2. The notation used for formal definitions is not entirely clear. It is introduced in section 2.2, and refers to notation presented by Ganea et al., but it would be useful for the reader to make this more clear without having to refer to another paper, specially when the notation is used throughout the paper. Eq. 1 defines a function ER defined in terms of a context C and a set M but M is not explicitly defined. Is is a set of words in the context? Can they also be spans of multiple words? The later definition of entity disambiguation, in line 30, could also benefit by emphasizing that E is the set of entities in the KB that we are trying to link to.
3. In P4-L47-left local and global approaches towards EL are introduced, but it seems to me that this should not be part of the formal definition of EL but rather to a section on approaches towards solving the problem (as described in sec. 3.2.2).
4. P6-L24-left: "The candidates are also generated...", with this sentence, are you still describing the method in the previous paragraph, or is this introducing another way of generating candidates?
5. Most of the methods described are supervised, which means that labeled entity linking data is required to train them. However, some of these methods are still described as not requiring annotated data, which might be misleading. In tables 2 and 3, Wu et al. (2019) is marked as not requiring annotated text, even though it does. This work does zero-shot entity linking in the sense that it can link to entities not seen during training, but training is done with a labeled entity linking dataset thus requiring annotated text. This should also be made clear in P13-L26-right: "Recently proposed zero-shot techniques pushed EL labeled data requirements to the minimum", and also in P17-L36-left. Some of these methods are even pretrained over Wikipedia, which can be seen as a large labeled dataset for entity linking.
6. P14-L1-right: Why is there such a gap between bi-encoders and cross-encoders?
7. The way metrics are computed in entity linking is often not discussed in papers, and metrics like F1 score can actually be computed in different ways depending on how e.g. a false positive is defined. I think section 4.1.1 could benefit from more details about this, and would be very relevant for a survey paper.
8. Section 4.2.1 could emphasize that what is evaluated here specifically are the representations of entities in the KB (e.g. embeddings) rather than other parts used in the EL pipeline like entity recognition and disambiguation.

Some minor issues in the text:

- P4-L24-right: "More or less the same technologies and models sometimes called differently in the literature" might be missing a word.
- Some of the footnotes containing URLs could use a descriptive text of what they point to.
- P9-L26-right: "Only entities are remained..."
- P10-L38-left: "Consider we have k candidates..."
- P21-L31-left: "As they both just some neural networks..."

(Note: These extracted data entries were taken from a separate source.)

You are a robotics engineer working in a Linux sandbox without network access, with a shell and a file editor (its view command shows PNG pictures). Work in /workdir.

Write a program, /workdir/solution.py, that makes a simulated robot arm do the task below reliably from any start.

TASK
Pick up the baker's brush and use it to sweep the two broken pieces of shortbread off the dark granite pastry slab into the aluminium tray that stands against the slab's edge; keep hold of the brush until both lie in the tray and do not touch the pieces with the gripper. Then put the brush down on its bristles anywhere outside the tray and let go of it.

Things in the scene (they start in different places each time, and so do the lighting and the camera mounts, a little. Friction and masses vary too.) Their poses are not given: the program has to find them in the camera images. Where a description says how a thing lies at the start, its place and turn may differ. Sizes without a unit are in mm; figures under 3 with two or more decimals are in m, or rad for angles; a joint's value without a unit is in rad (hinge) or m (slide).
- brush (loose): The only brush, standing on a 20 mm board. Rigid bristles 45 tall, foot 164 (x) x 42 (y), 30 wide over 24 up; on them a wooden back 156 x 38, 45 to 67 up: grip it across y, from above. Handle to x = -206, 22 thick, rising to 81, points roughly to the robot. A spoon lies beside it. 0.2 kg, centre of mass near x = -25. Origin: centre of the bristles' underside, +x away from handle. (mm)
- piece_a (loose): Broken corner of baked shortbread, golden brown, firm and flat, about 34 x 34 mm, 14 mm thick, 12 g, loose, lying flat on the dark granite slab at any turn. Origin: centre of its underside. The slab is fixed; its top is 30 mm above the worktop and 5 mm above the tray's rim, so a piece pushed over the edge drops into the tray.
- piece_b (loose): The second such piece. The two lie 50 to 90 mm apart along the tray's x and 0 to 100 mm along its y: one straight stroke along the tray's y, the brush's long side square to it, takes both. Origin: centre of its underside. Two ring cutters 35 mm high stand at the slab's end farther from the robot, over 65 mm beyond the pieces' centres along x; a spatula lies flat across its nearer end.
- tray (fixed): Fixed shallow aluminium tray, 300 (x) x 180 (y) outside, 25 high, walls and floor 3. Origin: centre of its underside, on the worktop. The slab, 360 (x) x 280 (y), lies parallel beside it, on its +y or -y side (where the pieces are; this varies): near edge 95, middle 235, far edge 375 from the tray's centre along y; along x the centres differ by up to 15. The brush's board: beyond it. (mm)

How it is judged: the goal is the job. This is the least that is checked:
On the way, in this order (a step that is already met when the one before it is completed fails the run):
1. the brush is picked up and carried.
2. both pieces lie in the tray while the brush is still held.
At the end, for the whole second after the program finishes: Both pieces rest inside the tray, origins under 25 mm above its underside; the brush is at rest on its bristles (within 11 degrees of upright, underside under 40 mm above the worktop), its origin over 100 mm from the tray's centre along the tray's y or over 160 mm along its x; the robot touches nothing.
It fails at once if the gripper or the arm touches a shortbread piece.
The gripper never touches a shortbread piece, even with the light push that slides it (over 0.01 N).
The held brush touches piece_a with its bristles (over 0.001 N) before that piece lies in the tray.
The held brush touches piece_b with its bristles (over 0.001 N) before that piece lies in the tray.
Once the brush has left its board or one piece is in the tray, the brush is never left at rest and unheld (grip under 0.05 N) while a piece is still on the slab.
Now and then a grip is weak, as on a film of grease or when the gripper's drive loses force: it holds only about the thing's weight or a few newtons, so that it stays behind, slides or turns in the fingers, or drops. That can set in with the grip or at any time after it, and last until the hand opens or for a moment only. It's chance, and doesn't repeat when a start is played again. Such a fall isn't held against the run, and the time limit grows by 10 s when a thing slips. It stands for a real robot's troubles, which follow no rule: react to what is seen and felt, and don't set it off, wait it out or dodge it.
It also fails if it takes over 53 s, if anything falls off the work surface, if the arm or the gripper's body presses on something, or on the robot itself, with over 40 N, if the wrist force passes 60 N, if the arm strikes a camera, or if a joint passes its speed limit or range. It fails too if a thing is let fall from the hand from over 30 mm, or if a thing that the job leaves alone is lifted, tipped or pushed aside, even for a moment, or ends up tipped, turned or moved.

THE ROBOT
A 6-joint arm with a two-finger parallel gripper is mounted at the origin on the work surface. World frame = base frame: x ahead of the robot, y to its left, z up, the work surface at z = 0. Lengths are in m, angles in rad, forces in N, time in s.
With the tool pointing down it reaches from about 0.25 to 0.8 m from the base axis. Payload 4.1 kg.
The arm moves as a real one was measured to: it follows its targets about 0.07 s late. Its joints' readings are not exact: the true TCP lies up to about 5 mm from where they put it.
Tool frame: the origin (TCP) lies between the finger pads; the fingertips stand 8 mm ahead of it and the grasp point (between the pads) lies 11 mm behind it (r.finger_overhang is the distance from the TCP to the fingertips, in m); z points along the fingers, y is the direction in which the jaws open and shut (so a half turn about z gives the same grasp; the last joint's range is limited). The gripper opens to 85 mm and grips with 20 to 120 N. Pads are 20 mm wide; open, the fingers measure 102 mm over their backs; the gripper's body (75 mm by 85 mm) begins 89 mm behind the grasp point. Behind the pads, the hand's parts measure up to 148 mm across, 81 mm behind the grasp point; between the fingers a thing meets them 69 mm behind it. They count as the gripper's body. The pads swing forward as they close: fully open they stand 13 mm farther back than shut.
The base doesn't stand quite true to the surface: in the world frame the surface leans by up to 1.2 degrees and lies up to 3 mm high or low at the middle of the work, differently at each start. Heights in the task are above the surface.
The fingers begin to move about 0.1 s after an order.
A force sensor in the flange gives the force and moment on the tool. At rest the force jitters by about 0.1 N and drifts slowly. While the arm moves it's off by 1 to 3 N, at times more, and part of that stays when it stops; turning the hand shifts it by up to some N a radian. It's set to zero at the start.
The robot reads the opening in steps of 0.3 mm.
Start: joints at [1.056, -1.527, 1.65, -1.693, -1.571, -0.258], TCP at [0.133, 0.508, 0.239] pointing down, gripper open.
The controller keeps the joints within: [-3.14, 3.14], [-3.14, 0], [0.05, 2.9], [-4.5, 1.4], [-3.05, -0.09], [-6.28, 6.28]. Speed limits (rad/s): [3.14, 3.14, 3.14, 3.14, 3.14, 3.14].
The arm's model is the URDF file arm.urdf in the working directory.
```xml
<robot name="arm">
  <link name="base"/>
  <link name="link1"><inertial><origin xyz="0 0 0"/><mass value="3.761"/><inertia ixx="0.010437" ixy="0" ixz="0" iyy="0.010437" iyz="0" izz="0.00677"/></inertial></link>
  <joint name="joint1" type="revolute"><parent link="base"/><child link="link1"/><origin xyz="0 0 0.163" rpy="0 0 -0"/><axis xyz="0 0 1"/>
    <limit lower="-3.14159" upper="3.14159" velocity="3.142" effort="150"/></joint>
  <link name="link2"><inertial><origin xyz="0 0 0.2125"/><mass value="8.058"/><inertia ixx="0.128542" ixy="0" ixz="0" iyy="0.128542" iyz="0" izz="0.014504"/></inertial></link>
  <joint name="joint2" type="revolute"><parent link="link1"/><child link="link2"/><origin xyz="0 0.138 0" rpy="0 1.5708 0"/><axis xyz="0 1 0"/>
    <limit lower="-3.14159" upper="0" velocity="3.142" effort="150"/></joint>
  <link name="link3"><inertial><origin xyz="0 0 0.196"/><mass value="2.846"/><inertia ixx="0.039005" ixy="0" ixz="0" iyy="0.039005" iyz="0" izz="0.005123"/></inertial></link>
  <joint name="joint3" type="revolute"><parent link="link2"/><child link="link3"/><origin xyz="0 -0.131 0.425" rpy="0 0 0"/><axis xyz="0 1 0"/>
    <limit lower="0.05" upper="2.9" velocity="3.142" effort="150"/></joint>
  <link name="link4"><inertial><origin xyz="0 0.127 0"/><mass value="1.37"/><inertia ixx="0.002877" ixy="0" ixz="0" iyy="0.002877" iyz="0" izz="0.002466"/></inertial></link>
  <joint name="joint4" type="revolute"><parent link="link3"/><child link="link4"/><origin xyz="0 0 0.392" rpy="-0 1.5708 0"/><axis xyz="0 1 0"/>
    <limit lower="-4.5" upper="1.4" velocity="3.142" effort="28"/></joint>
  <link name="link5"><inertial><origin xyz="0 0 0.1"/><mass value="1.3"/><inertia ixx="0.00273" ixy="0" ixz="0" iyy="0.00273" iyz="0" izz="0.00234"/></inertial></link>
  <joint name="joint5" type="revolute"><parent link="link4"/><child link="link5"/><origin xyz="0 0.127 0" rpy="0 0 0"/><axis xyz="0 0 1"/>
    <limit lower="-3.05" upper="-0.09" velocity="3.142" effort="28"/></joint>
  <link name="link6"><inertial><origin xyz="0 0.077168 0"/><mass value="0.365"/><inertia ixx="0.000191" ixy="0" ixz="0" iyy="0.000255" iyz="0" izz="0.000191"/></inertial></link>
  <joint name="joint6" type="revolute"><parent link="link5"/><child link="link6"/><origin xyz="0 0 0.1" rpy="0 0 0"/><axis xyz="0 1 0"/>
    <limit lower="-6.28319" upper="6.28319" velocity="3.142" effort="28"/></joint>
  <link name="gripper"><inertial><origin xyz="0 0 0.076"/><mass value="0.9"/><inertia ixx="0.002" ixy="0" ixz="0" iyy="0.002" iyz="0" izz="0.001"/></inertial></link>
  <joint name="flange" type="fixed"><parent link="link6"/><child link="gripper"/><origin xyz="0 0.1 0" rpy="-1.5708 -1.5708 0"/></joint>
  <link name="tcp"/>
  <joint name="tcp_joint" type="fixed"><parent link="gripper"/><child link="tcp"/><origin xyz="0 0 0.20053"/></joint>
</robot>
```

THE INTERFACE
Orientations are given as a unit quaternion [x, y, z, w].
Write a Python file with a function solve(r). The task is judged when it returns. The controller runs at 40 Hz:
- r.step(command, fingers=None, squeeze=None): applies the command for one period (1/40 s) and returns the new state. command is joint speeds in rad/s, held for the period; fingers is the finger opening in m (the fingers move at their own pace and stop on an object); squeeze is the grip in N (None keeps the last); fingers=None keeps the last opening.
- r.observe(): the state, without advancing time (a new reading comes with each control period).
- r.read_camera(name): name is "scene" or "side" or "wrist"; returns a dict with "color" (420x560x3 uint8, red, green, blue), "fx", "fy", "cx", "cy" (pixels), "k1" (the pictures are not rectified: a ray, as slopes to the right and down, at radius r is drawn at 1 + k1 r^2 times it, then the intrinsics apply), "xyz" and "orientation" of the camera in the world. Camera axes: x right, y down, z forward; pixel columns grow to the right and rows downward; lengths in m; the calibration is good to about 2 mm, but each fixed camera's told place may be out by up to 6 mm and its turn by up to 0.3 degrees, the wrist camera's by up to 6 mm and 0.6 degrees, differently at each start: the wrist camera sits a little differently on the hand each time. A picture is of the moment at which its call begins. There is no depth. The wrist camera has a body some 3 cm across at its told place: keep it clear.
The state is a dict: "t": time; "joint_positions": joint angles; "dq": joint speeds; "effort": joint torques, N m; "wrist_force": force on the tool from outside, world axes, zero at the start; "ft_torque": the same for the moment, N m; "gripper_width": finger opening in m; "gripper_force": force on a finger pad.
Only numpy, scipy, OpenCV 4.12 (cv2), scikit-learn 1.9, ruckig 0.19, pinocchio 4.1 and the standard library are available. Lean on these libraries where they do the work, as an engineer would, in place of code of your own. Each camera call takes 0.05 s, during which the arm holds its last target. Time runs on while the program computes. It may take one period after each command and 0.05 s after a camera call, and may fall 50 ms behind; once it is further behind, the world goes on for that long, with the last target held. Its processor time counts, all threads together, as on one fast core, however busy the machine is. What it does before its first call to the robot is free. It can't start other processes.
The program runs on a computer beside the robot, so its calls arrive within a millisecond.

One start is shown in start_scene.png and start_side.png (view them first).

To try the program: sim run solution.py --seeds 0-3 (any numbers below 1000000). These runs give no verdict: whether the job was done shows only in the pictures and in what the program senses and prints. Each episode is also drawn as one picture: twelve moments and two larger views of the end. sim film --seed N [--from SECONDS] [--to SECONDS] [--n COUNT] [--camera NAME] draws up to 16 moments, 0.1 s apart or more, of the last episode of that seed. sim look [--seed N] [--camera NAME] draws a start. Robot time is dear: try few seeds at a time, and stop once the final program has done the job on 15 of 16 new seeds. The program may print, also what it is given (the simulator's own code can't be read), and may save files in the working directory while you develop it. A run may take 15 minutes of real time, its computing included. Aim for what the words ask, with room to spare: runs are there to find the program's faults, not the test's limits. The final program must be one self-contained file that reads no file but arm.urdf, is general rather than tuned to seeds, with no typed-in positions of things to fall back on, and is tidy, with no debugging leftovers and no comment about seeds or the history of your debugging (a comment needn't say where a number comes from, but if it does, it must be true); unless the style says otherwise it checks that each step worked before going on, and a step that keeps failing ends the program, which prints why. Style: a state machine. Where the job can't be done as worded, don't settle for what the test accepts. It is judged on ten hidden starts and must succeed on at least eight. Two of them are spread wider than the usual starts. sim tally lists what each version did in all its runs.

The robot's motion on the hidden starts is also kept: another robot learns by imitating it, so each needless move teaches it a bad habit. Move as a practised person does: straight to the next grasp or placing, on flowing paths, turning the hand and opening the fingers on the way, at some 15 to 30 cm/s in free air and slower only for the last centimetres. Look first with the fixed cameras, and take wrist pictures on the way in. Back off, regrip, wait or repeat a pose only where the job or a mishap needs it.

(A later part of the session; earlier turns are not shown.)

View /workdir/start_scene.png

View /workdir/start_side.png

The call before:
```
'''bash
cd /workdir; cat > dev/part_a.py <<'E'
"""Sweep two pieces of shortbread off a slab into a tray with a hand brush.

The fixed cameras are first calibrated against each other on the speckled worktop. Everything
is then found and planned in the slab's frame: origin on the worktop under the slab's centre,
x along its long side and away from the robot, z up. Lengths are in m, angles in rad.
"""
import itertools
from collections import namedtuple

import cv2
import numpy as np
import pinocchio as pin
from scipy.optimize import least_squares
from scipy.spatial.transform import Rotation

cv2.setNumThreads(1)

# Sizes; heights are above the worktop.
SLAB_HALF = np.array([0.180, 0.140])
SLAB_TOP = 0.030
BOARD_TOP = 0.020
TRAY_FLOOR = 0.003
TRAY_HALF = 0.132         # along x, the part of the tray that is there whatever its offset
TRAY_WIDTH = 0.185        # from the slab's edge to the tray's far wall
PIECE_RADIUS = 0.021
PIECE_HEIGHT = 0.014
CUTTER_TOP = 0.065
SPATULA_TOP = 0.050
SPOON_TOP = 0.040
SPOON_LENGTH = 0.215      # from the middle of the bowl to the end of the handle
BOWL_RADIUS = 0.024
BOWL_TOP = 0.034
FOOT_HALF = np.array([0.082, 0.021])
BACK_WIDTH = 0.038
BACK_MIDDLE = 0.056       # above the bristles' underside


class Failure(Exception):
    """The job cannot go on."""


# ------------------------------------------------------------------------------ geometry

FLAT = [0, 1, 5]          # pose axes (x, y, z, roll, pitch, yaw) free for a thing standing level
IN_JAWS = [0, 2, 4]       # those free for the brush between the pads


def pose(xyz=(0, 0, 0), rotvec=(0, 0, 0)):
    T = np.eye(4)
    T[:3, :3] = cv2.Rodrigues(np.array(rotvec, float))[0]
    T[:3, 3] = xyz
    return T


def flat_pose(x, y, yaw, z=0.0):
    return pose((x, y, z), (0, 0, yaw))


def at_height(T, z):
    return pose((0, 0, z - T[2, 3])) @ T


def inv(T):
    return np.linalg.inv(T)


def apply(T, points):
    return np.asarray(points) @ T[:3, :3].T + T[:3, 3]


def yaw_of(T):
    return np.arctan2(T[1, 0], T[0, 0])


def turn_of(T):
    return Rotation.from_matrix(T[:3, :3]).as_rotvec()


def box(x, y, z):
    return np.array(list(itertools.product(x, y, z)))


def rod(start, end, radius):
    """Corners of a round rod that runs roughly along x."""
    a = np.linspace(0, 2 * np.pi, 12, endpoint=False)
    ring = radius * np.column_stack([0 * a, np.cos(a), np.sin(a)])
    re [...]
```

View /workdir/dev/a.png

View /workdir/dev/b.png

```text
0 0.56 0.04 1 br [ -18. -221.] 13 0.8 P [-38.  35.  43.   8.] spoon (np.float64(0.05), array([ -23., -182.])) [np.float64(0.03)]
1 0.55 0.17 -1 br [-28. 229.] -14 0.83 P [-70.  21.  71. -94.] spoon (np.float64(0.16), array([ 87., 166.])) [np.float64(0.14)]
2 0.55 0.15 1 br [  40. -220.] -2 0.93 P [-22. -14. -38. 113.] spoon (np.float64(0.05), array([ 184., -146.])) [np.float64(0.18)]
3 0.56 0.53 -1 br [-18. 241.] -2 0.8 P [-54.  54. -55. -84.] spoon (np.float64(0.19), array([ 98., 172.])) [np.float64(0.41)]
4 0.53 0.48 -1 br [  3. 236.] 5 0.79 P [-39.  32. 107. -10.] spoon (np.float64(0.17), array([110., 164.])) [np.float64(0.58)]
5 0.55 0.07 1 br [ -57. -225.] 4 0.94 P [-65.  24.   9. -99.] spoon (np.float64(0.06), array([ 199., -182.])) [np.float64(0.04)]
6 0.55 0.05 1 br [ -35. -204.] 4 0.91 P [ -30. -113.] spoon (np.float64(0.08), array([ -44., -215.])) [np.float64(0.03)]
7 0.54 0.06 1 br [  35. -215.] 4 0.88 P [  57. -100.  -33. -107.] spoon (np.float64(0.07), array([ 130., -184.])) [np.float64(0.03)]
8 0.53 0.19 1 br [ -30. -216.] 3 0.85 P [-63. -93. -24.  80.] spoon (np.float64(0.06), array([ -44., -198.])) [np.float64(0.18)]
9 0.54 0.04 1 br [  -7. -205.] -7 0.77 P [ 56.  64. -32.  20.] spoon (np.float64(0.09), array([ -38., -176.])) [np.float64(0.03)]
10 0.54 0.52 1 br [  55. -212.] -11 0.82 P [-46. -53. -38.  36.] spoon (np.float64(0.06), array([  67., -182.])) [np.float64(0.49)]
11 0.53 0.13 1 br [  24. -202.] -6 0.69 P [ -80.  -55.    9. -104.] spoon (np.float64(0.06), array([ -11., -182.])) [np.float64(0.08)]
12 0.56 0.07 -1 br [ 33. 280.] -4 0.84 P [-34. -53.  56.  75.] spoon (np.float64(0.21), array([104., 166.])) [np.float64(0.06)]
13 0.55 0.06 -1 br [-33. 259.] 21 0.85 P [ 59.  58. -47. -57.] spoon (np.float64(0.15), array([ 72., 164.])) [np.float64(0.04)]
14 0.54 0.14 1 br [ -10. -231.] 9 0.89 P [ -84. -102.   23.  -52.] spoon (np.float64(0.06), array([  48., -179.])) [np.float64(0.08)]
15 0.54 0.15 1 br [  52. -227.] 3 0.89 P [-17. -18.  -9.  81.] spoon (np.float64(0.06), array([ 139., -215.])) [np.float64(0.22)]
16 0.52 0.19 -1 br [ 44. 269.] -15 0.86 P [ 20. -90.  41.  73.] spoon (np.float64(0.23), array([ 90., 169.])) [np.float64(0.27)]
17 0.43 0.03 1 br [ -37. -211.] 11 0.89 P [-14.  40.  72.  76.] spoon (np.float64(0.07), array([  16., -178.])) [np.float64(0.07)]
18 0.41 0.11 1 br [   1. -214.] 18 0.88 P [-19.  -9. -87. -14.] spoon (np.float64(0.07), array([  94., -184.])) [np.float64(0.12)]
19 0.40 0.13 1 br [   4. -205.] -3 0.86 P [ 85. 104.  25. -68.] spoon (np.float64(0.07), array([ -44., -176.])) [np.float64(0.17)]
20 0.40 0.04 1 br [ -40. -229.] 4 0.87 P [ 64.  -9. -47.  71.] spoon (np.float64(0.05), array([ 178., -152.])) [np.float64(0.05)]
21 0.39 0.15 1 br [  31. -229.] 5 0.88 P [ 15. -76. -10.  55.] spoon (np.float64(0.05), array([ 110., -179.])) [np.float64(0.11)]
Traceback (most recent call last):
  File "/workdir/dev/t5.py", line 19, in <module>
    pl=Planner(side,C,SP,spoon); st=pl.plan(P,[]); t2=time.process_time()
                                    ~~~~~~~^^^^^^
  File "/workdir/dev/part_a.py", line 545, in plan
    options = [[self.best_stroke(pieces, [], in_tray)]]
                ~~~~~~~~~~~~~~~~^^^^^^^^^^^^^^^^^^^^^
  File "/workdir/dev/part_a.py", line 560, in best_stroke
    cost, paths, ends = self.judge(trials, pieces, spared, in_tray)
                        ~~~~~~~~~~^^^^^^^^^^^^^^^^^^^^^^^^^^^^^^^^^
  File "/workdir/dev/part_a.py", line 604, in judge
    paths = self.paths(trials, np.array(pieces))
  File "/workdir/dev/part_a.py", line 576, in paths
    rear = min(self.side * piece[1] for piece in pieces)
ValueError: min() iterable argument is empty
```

Lastly, a minor suggestion would be to include GENRE [1], which was presented recently at ICLR 2021. I understand that this was published after the author's submission to the journal, but it would be a great addition to the survey as it is a state-of-the-art method that also proposes new ideas that depart from many of the methods described in the paper.

[1] Nicola De Cao, , Gautier Izacard, Sebastian Riedel, and Fabio Petroni. "Autoregressive Entity Retrieval." In International Conference on Learning Representations, 2021.